For a cult leader, whether it is Jim Jones or Donald Trump, power depends on controlling the information. Jones had people living together in an isolated environment. Trump has shown that in the age of social media platforms and right-wing media outlets, he can control their flow of information. “The whole idea of fake news is that the only information that is true comes from the cult leader,” says Goldstein.

“Alternate facts,” the phrase first introduced by Kellyanne Conway, “is a sophisticated way of saying I adhere to whatever he says, and I explain away whatever doesn’t fit,” says Goldstein. Something that conflicts is dismissed out of hand. “The evidence is irrelevant, it doesn’t matter what the evidence shows,” he says.

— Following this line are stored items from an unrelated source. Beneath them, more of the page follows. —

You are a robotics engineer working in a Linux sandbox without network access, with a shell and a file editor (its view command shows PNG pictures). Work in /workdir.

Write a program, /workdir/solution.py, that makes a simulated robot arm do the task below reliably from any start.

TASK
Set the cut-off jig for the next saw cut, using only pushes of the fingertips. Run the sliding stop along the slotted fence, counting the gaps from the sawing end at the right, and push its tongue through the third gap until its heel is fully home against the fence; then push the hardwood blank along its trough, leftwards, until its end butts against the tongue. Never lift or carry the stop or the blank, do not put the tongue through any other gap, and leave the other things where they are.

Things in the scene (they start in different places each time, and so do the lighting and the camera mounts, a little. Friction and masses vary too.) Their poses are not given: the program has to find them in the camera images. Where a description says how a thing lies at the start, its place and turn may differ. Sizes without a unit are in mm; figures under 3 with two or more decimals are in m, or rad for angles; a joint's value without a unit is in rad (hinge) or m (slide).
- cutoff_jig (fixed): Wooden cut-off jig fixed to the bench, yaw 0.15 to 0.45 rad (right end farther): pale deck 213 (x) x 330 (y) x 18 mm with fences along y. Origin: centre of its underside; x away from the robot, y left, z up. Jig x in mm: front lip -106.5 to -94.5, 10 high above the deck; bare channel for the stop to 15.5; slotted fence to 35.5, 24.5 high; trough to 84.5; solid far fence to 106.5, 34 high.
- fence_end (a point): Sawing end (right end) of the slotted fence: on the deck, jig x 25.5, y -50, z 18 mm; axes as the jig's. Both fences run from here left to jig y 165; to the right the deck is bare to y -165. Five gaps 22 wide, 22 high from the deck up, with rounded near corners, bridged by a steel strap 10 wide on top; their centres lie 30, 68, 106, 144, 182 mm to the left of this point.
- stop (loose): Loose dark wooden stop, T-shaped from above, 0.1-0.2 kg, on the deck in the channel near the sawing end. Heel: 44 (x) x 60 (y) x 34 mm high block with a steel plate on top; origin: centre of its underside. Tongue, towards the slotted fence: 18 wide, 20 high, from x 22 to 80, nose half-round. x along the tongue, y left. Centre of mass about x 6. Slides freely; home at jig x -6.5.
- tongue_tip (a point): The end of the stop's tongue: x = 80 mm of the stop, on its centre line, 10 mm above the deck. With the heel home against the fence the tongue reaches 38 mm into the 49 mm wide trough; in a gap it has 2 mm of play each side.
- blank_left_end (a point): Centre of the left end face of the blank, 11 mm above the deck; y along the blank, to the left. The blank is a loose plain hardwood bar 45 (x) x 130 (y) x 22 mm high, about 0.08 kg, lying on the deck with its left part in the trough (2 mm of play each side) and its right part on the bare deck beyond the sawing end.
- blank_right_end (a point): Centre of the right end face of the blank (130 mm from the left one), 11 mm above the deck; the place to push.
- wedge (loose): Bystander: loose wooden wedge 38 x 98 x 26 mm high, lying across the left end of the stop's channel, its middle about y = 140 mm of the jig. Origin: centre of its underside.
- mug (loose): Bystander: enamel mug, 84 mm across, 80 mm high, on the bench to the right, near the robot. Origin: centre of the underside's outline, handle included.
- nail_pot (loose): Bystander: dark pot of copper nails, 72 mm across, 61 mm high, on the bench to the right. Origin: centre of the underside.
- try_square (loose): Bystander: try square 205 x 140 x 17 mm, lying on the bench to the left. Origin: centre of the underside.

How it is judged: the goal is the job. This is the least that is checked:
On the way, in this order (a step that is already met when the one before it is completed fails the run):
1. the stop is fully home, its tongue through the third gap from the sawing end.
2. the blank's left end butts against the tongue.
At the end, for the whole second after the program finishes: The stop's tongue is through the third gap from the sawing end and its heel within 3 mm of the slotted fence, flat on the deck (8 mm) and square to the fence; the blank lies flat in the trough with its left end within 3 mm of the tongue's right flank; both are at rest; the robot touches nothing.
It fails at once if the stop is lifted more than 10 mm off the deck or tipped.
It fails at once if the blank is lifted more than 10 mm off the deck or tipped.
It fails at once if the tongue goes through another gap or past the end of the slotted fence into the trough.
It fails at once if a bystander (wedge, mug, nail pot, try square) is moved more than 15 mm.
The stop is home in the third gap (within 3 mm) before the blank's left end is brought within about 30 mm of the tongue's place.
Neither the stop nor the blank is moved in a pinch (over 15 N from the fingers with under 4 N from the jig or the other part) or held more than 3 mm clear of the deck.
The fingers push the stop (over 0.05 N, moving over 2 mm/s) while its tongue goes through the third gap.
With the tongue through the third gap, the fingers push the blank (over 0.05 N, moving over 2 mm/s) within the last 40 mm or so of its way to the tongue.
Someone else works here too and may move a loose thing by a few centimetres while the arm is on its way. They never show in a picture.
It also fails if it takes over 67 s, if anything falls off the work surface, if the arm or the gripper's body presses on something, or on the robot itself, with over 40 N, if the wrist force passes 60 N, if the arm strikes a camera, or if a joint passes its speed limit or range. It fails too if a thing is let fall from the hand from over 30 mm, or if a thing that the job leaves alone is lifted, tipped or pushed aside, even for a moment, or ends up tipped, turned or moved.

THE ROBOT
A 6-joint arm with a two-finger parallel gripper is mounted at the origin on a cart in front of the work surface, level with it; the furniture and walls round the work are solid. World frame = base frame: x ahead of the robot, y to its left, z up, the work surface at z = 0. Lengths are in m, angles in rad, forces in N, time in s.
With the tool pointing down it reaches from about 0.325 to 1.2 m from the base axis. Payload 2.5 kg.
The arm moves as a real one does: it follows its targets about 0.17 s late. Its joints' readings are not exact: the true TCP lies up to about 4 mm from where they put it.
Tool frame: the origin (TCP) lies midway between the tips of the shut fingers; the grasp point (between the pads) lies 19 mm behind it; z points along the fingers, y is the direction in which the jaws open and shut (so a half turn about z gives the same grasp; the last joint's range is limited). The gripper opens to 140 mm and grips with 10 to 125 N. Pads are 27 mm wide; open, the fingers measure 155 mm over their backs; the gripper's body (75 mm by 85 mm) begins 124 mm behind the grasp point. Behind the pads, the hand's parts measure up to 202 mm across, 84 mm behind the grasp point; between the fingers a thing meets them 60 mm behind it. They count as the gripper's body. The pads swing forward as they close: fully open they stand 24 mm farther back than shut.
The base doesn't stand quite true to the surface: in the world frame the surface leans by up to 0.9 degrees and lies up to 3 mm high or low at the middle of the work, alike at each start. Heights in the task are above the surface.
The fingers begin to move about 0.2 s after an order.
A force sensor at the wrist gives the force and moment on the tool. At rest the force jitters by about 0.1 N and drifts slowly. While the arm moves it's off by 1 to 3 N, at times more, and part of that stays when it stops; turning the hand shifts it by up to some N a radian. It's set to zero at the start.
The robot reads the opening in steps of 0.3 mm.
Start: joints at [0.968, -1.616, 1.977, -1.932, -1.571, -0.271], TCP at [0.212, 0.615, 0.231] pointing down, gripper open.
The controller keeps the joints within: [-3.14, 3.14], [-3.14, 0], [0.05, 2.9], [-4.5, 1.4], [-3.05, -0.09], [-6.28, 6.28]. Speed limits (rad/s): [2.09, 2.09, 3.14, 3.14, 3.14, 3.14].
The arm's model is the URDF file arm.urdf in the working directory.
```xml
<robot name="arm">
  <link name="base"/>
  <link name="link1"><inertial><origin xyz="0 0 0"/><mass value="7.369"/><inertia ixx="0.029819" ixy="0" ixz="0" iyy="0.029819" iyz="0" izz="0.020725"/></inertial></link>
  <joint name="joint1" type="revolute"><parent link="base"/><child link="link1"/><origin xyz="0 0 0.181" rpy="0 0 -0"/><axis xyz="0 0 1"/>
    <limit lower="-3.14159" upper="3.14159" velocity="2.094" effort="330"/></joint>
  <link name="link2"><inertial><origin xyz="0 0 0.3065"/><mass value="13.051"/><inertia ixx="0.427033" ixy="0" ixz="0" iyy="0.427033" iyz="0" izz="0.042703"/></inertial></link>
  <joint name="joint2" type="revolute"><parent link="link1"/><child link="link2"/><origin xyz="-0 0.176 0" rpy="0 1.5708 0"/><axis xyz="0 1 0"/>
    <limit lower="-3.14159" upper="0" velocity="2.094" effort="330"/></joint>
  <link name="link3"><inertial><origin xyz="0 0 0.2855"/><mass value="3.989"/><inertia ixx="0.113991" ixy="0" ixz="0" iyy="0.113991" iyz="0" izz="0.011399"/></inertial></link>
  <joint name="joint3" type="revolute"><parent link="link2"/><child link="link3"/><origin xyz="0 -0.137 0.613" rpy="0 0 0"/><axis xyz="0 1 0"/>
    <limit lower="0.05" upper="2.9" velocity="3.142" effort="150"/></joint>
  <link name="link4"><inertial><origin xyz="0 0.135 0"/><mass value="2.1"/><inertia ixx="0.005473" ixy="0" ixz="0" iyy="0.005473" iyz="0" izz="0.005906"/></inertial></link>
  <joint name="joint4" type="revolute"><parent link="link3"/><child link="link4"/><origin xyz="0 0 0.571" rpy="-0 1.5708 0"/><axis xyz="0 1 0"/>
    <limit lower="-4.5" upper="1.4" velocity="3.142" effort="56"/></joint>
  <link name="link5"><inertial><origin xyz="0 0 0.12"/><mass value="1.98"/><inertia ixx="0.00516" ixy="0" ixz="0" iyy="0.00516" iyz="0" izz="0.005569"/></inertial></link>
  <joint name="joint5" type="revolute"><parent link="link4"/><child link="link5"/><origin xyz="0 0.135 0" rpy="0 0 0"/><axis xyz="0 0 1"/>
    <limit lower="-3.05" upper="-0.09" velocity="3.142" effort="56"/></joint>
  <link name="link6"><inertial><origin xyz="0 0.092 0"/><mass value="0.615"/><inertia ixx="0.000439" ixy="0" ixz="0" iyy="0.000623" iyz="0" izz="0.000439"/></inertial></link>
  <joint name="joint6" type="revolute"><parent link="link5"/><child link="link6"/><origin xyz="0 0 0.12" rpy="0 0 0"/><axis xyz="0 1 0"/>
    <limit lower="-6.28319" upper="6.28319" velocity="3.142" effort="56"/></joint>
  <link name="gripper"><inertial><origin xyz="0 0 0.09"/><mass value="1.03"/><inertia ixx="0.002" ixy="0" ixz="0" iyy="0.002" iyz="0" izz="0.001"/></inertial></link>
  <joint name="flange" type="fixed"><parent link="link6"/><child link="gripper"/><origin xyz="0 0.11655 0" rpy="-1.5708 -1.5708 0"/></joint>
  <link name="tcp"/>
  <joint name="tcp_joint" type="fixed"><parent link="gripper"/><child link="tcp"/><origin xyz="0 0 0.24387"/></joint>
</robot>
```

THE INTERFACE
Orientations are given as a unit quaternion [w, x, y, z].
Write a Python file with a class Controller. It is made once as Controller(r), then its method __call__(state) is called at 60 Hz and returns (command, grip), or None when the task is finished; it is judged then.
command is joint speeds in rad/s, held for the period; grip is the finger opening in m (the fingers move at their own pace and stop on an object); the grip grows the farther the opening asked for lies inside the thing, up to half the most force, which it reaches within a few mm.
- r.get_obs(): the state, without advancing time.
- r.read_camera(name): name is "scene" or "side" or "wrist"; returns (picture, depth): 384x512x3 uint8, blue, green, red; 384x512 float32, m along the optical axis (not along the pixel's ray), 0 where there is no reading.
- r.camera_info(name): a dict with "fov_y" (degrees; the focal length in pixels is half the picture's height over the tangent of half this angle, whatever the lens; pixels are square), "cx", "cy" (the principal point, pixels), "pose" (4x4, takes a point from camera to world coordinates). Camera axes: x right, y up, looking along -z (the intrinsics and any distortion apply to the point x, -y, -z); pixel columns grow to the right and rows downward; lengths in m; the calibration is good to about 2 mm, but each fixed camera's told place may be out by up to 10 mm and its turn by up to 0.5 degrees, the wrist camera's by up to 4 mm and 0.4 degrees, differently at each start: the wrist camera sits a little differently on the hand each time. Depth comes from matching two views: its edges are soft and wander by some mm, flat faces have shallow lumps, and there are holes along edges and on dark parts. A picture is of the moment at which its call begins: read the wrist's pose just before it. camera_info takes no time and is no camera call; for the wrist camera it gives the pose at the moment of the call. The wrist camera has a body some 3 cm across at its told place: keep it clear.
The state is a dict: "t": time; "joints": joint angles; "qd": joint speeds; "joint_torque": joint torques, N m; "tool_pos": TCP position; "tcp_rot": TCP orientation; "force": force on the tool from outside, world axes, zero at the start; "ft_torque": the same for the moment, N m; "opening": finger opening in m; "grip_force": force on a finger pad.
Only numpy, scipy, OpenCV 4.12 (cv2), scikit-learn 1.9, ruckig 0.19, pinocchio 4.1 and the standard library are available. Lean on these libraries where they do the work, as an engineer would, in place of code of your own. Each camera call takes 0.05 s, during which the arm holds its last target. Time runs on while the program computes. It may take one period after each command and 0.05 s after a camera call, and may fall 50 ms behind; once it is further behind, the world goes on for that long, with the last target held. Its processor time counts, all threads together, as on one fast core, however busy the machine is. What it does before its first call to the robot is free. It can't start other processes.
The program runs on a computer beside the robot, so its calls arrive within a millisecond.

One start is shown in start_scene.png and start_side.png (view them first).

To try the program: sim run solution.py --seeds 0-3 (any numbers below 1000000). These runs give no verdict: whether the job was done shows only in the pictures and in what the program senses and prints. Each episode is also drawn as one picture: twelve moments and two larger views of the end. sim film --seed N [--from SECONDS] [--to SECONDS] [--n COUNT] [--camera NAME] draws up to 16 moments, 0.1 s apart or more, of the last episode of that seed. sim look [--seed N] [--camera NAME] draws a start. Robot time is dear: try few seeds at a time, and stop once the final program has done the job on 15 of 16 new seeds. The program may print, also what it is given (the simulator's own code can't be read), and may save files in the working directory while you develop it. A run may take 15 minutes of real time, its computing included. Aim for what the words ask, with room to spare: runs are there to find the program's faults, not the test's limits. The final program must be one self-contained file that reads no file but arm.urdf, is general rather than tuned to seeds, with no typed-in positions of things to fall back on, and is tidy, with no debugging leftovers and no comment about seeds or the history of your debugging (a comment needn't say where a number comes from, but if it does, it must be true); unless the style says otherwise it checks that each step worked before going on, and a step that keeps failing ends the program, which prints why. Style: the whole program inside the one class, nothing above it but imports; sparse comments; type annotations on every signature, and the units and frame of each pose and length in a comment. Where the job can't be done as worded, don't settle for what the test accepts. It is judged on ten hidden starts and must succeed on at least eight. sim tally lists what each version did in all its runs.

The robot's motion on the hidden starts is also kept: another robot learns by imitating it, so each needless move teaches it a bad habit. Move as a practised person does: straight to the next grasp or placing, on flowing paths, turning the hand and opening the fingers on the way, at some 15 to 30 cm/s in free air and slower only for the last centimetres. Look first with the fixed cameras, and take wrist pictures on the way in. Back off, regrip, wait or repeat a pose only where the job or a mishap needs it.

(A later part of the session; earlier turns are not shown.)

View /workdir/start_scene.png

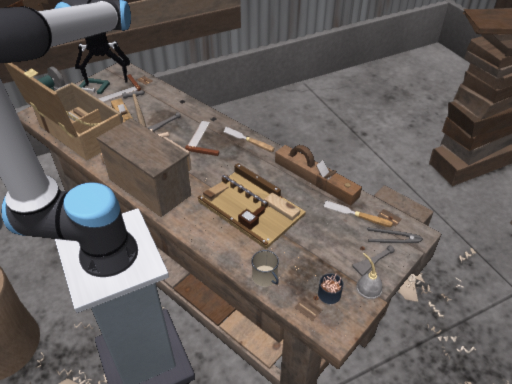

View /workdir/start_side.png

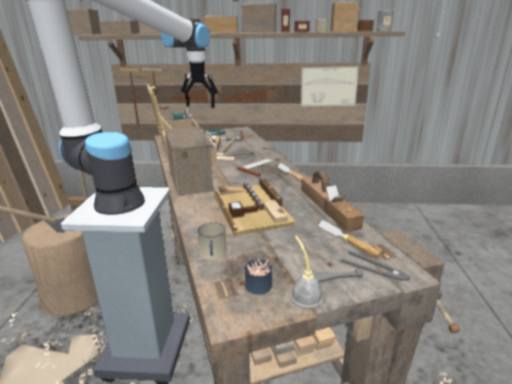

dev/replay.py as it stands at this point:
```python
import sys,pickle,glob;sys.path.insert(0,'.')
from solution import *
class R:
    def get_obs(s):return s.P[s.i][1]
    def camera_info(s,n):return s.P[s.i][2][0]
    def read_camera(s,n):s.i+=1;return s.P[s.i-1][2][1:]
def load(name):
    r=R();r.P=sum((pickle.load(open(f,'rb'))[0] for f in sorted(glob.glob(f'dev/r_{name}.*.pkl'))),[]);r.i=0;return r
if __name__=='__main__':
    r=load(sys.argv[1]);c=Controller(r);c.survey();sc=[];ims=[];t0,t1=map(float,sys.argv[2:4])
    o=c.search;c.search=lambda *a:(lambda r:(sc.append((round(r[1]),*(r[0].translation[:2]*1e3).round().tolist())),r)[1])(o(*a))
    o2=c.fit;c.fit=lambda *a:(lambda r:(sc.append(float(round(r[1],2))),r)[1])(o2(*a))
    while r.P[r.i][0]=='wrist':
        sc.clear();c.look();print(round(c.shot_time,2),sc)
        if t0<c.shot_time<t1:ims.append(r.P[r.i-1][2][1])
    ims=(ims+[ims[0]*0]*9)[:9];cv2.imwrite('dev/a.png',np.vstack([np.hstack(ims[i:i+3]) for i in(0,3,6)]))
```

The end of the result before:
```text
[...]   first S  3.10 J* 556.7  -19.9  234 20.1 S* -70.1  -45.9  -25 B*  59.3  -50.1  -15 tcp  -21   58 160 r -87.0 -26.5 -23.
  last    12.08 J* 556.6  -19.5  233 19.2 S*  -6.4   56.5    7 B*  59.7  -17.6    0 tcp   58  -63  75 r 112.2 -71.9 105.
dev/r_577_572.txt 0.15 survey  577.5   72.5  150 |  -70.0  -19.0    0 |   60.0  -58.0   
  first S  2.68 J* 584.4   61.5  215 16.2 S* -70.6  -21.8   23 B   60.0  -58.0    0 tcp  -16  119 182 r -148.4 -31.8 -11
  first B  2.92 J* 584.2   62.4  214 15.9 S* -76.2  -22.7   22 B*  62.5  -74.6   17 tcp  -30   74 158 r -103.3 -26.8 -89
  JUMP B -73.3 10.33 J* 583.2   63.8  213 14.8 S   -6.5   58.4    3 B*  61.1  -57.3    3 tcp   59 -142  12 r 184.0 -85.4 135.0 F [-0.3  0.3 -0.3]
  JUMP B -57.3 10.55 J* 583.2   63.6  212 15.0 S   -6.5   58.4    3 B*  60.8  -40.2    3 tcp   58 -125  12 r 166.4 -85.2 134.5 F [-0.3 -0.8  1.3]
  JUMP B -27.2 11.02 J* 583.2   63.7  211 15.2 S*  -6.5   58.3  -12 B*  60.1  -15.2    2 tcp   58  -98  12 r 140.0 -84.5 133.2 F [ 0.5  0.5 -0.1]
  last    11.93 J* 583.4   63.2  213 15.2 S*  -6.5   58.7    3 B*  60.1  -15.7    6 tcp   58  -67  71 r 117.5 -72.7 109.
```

Dozens of lawsuits rejected and two dismissals by the U.S. Supreme Court haven’t dissuaded Trump’s followers who believe he won the election and Democrats are stealing it from him. “When you’re a member of a cult, your knowledge of what goes on is very low,” says Goldstein. “As members move up in the group and learn more about what’s going on, they get disillusioned.” That’s what happened in Jonestown—people were getting disillusioned and they wanted to go home. Other cult members turned on them, carrying out the killings at the airport.

To maintain his grip on his base, Trump has to continually reinforce the belief that “only I can fix it,” and that the consequence of not adhering to the truth as he presents it will result in disaster, i.e. the suburbs will be destroyed. “When he throws out red meat, he knows exactly what he’s doing. When he’s having these rallies, he’s keeping his followers connected. It’s called group adherence. It serves the purpose of keeping people aligned with him.”

Speier says it is “very important” that Senate Leader Mitch McConnell finally acknowledged a day after the Electoral College voted that Joe Biden is the president-elect. “People do want to follow their leaders. They do want to have faith in their leaders,” she says, adding that it is “terrible” it took 39 days for the leader of a major political party to find the political will to say what had long been obvious.